— Прошу меня не опасаться, пришел я к вам не выпытывать что-нибудь, а просто поговорить, — начал он.
— А чего нам опасаться? — отвечал тенорок, — наше дело солдатское, подневольное. Говорившему было лет тридцать пять, был он рус, с голубыми глазами, сидел в одной розовой рубахе, расстегнув ворот, лицо его не выражало ни боязни, ни уныния — скорее довольство Два другие были помоложе. Показалось ему, что трое о чем-то спорили до его прихода.
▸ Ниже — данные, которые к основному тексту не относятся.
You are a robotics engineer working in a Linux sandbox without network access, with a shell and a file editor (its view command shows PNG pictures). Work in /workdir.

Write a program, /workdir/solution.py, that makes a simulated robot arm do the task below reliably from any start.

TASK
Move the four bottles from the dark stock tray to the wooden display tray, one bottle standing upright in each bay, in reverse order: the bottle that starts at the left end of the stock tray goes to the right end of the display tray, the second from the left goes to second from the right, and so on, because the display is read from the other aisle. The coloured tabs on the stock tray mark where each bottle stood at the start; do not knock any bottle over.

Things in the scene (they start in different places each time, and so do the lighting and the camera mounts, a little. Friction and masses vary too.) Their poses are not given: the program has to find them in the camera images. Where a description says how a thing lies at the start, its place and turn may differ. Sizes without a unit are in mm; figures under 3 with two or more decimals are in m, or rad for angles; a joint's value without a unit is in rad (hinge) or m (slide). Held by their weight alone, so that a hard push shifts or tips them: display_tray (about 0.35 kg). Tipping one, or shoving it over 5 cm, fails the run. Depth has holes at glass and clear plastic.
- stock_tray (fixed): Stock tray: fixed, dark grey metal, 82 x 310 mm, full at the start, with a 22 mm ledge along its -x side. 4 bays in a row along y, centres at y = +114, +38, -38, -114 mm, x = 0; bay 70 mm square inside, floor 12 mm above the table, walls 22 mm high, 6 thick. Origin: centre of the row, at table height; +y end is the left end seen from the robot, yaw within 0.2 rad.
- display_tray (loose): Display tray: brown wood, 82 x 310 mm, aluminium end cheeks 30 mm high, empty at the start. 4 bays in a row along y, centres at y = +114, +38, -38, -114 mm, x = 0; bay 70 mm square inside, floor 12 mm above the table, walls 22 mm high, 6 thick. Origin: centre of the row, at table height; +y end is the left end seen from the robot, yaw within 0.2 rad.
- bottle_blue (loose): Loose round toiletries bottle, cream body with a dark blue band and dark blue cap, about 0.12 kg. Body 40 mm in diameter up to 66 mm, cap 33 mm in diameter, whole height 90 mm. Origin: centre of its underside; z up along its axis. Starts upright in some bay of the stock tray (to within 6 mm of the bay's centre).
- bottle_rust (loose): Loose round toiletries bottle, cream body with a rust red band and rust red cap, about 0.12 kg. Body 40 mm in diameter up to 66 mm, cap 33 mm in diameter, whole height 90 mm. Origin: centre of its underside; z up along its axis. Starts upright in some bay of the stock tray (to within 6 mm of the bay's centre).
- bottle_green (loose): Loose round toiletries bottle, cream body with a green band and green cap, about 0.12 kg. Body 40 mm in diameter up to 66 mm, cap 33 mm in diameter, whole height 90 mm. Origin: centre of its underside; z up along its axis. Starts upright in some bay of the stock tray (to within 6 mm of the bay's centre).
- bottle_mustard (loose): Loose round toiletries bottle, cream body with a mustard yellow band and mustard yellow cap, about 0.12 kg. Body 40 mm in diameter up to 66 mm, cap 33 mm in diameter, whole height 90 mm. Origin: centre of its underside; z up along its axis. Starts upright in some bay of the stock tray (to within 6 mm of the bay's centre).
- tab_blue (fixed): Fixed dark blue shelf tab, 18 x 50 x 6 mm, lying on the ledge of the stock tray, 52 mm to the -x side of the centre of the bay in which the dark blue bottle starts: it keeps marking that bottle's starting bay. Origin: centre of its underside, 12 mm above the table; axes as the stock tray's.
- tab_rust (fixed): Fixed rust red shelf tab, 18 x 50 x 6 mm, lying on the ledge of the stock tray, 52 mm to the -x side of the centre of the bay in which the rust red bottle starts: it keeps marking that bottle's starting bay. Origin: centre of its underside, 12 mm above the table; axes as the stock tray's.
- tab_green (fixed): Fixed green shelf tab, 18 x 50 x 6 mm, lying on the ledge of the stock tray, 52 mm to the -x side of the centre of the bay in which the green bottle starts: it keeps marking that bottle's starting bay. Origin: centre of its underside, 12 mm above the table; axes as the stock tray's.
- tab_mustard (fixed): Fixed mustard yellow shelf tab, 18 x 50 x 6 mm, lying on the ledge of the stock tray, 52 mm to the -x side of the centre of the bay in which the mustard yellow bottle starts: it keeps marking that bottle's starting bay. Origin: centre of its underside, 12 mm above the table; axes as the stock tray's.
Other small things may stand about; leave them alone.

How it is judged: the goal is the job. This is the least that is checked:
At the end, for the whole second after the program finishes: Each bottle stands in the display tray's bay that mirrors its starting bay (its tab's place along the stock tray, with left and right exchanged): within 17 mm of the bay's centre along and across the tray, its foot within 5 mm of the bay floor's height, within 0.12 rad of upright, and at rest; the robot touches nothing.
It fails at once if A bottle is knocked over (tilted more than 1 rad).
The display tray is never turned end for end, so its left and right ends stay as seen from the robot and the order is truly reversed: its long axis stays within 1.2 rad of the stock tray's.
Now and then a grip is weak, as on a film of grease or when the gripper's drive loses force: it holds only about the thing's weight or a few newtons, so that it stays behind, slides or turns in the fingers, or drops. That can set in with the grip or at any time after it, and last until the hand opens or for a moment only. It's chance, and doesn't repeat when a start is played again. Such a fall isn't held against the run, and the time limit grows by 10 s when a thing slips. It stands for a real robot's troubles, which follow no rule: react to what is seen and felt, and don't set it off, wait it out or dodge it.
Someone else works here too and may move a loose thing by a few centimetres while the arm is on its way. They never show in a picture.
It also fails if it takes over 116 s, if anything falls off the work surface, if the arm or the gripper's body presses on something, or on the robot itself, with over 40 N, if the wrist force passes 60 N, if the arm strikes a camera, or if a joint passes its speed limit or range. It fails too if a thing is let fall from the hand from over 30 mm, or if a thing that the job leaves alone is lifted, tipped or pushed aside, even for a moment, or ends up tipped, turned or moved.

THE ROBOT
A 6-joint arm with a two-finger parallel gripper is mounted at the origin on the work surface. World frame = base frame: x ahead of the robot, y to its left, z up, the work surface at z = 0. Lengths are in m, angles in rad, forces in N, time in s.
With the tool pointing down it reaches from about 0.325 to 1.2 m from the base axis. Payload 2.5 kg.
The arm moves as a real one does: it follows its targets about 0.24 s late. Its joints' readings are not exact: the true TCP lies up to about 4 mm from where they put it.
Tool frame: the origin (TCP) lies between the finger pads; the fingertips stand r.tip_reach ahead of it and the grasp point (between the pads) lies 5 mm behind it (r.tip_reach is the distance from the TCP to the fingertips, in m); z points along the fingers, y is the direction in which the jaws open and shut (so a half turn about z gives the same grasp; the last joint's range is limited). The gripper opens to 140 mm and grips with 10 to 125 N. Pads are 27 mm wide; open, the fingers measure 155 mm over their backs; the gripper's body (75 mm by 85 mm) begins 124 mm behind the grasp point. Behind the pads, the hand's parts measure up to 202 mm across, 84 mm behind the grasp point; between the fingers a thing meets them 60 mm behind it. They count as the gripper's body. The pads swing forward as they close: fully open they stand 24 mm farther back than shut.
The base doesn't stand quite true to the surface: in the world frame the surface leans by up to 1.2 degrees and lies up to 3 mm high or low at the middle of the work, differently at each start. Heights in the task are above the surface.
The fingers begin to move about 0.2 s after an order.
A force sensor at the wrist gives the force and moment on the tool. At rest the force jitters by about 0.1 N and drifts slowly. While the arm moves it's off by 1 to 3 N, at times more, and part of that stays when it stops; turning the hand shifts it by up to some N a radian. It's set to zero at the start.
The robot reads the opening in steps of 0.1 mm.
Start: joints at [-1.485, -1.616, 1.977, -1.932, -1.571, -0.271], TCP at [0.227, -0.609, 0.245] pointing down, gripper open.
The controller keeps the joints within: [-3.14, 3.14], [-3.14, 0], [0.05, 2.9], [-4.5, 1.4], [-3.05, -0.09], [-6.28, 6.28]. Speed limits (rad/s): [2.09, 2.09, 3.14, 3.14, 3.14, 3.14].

Он думал, что его спросят: кто он, русский ли, немец ли, но те молчали, смотрели вопросительно.
— Откуда вы все, земляки? — спросил Подберезкин, не зная, с чего начать.
— Все с разных краев! — закричал, почему-то радостно и весело, всё тот же русый солдат. — Васька вот с Тамбова будет, Миколай тот с-под Тулы, слесарь тульский, а я — звать меня Никита Калинкин — тверской, теперь калининский. — Как есть выходит: Калинкин-калининский. — Он засмеялся. — Но не знаю, как теперь порешат, может быть, по-прежнему тверскими будем прозываться. И подхватил снова: — Все разные мы, а вот всё едино — все в один кузов.
Он помолчал, посмотрел на Подберезкина, а потом, лукаво сощурив один глаза, спросил:
— Ребята пытают меня: скажи да скажи, Никита, что с нами зараз будет? Стращали нас, что повесят, мол — не сдавайтесь. Я и говорю: как есть повесят, задом кверху.
— Ты не скаль зубов-то! — прервал его один из сидевших, тот, которого Калинкин назвал Миколаем, — черноволосый, красивый парень с тонким носом и тонкими губами. — Повесят и всё, рыжего-то уж, полагаю, повесили.
— А то, браток, особая статья, — рыжий-то. А мы с тобой кто — солдат, стрелок, серая пешка. За что ж нас вешать? Вот господин или товарищ, — не знаю, как вас назвать, у нас всех товарищами зовут, — может, пояснит.
— Разумеется, — за что же вас вешать! — ответил Подберезкин медленно и тут же вспомнил лагери русских военнопленных, которые ему довелось видеть в Германии; вспомнил тысячи русских смертей от голода, от морозу, от тифа, от побоев; вспомнил ужас, который сам он пережил при виде их, и невольно замолчал. Как можно было им лгать? Могли их и повесить, и расстрелять, и уморить голодом, только за то, что они русские, «низшая раса», как те говорили; в этом ведь Корнеманн и ему подобные видели свою «миссию на Востоке». Всё это быстро прошло через его сознание, но всё-таки таилась еще надежда, что он заблуждался, и потому поспешно он вновь заговорил: — Разумеется, не повесят — за что же вас вешать.
— А вешают нонче, браток, за то, что ты человеком родился. А то сам стал бы вешать, — отозвался вдруг тамбовский парень, всё время сидевший молча.